A
morte anunciada dos direitos sociais: o ataque de Flávio Bolsonaro às garantias
constitucionais
A
eleição presidencial de 2026 coloca em disputa projetos antagônicos quanto ao
papel do Estado na garantia de direitos fundamentais. No centro desse confronto
está a candidatura de Flávio Bolsonaro (PL-RJ), herdeiro político do
bolsonarismo, cuja pré-campanha já sinaliza uma agenda econômica de profundas
consequências para a proteção social no país.

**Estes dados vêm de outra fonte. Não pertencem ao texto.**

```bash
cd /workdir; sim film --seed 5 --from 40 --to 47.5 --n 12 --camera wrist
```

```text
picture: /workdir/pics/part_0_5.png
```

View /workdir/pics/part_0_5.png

Os apontamentos feitos sobre seu
programa econômico até o momento, além da própria atuação parlamentar do
senador – que não por acaso trabalha ativamente contra a aprovação do fim da
escala 6×1 –, explicam como, apesar do envolvimento com o escândalo do Banco
Master, Flávio Bolsonaro ainda seja o nome do mercado financeiro na disputa
presidencial.
A
Constituição de 1988 instituiu um sistema híbrido e subfinanciado de proteção
social que, mesmo historicamente distante do Estado de bem-estar social
teorizado por Esping-Andersen (1990) e materializado nas experiências europeias
do pós-guerra, que pressupunham políticas universais de proteção social
financiadas por altas cargas tributárias e ancoradas em pleno emprego,
representou avanços notáveis — universalização do acesso à saúde e à educação,
instituição de pisos mínimos de renda para idosos e pessoas com deficiência —,
combinados porém com a manutenção da exclusão estrutural de amplas camadas da
população.
A
agenda atribuída a Flávio Bolsonaro consiste no “desmonte” dessas árduas
conquistas. Trata-se de um ataque sistemático às garantias constitucionais
resultantes de décadas de luta social, garantias cuja implementação, ainda que
incompleta e permanentemente ameaçada, representou um salto civilizatório
imensurável. Como pretendemos demonstrar, esse movimento insere-se em um
processo mais amplo de reconfiguração do Estado brasileiro, iniciado com o
golpe parlamentar de 2016, aprofundado pelas reformas trabalhista e da
previdência nos governos Temer e Bolsonaro, e que encontraria na eventual
eleição de Flávio Bolsonaro sua radicalização final.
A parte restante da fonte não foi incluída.